If I were in that wonderful and ominous clique we call the Mainstream Media, every single time that Rick Santorum defends his preposterous public policy positions regarding contraception by using the Church Defense*, I would ask him why he rejects climate science.

Every time.

It would require a presidential candidate to publicly proclaim not only that he rejects accepted science, but that he rejects his Church’s very clear stance on that science for political purposes. The Catholic Church’s position on Climate Change cannot be more clear. So how do politically conservative Catholic candidates and elected officials continually get to use the Church Defense on contraception, while ignoring the Church on climate change?

If you are capable of defending a policy choice that would hinder access to the most commonplace of activities because your Church advocates it, how can you reject commonly accepted science that is also accepted by your Church?

This point is missed time after time, and it’s a shame. This really has nothing to do with Rick Santorum or even just the Catholic Church; many mainline and evangelical churches also acknowledge the reality of climate change while their political representatives ignore or campaign against it. Instead, it has to do with the fact that rejecting climate change science has no real defense, and our media has allowed an entire political party to walk away from reality for no reason beyond politics.

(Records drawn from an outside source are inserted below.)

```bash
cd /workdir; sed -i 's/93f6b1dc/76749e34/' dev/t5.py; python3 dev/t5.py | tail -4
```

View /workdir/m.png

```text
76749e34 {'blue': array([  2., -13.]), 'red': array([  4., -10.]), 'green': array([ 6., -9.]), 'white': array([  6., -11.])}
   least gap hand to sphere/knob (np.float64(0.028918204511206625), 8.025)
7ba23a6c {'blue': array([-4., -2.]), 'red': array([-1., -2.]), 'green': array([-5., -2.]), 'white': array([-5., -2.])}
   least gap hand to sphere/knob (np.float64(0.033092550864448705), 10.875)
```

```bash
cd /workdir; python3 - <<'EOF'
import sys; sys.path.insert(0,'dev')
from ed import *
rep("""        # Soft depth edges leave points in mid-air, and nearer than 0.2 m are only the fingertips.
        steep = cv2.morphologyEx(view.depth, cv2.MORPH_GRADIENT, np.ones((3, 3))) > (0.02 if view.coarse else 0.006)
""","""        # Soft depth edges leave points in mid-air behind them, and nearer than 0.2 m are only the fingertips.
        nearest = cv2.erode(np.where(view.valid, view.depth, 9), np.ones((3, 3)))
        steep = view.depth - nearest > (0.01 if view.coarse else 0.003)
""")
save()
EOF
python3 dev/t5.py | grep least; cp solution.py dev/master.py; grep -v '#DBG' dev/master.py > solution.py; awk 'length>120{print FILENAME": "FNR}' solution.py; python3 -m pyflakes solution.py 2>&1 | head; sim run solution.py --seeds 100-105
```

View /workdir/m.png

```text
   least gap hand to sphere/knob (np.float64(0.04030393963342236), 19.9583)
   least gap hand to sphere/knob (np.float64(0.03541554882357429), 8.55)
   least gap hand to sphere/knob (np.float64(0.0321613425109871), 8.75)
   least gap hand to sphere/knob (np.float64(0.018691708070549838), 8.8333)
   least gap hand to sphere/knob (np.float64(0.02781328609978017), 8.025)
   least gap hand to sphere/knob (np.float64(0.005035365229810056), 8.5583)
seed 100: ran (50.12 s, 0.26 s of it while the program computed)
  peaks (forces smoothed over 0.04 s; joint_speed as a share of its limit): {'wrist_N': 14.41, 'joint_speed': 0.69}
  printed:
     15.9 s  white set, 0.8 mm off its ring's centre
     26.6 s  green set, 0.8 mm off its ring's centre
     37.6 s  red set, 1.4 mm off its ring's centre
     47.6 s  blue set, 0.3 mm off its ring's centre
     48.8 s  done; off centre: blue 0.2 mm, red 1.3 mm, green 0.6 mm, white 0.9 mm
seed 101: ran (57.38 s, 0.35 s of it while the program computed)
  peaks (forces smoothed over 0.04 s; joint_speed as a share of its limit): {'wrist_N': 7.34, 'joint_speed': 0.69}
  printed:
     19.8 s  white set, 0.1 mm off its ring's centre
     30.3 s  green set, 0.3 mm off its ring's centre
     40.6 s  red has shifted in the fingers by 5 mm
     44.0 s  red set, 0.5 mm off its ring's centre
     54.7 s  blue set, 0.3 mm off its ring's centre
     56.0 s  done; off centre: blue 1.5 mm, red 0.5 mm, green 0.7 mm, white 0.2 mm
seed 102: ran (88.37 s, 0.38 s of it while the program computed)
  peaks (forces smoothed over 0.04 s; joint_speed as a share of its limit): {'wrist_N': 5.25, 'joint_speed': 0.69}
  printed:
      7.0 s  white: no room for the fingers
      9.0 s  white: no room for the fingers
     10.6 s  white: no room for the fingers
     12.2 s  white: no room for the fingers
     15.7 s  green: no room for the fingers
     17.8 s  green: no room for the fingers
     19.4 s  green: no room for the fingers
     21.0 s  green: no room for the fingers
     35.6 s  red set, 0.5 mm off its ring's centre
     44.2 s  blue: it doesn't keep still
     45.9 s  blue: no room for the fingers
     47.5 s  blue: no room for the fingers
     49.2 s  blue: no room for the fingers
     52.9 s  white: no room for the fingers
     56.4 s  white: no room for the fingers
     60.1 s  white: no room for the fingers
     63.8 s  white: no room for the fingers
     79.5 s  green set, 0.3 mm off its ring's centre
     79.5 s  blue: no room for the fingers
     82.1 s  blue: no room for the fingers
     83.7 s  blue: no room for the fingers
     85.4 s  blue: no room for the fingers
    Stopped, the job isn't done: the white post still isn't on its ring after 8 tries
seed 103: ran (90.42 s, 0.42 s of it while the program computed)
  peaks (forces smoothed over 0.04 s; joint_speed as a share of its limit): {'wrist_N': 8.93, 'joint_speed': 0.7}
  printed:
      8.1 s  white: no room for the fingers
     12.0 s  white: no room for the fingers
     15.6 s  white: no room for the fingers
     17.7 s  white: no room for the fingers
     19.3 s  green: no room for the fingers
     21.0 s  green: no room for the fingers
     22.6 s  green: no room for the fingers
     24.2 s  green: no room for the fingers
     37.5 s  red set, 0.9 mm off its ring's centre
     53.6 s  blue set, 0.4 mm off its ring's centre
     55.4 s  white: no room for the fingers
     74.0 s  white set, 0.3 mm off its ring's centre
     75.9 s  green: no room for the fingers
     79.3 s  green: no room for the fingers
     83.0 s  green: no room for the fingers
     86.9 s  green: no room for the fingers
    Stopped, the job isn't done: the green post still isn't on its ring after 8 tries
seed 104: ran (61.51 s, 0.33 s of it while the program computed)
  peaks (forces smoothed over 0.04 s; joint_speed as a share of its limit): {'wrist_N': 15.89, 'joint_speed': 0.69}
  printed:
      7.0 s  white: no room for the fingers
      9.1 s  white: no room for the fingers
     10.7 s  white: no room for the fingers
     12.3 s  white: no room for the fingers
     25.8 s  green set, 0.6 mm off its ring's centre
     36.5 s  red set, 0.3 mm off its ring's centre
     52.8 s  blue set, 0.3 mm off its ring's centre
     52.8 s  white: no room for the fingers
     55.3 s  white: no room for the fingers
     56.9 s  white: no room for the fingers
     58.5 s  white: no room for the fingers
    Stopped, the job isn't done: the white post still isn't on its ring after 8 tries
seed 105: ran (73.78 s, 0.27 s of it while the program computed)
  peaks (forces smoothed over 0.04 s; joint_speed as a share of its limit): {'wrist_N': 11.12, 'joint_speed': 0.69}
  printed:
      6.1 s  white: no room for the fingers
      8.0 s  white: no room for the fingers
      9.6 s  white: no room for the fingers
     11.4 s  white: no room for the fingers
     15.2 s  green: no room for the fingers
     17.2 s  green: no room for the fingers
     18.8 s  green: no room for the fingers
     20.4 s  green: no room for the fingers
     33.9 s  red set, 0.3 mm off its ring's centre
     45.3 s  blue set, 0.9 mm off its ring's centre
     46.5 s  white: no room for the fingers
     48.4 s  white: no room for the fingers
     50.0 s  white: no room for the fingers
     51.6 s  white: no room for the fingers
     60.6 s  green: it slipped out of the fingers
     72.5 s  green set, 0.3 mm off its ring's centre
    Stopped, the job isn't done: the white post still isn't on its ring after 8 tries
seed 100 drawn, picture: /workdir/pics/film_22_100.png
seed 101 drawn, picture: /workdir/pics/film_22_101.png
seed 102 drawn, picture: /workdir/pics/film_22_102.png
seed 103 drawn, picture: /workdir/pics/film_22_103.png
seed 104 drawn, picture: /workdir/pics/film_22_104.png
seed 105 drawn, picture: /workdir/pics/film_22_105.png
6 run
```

Mainstream media, you miss every chance you have to make that point. Alas.

**Rick Santorum has been relying more and more on what I call the Church Defense for his position on contraception. The Church Defense, from Rick Santorum, on his policy plans for contraception: ”I’m reflecting the views of the church that I believe in,” he said. “We used to be tolerant of those beliefs. I guess now when you have beliefs that are consistent with the church, somehow, now you’re out of the mainstream.”

Written by czfinke

March 5, 2012 at 11:42

and one more contraception comment for good measure.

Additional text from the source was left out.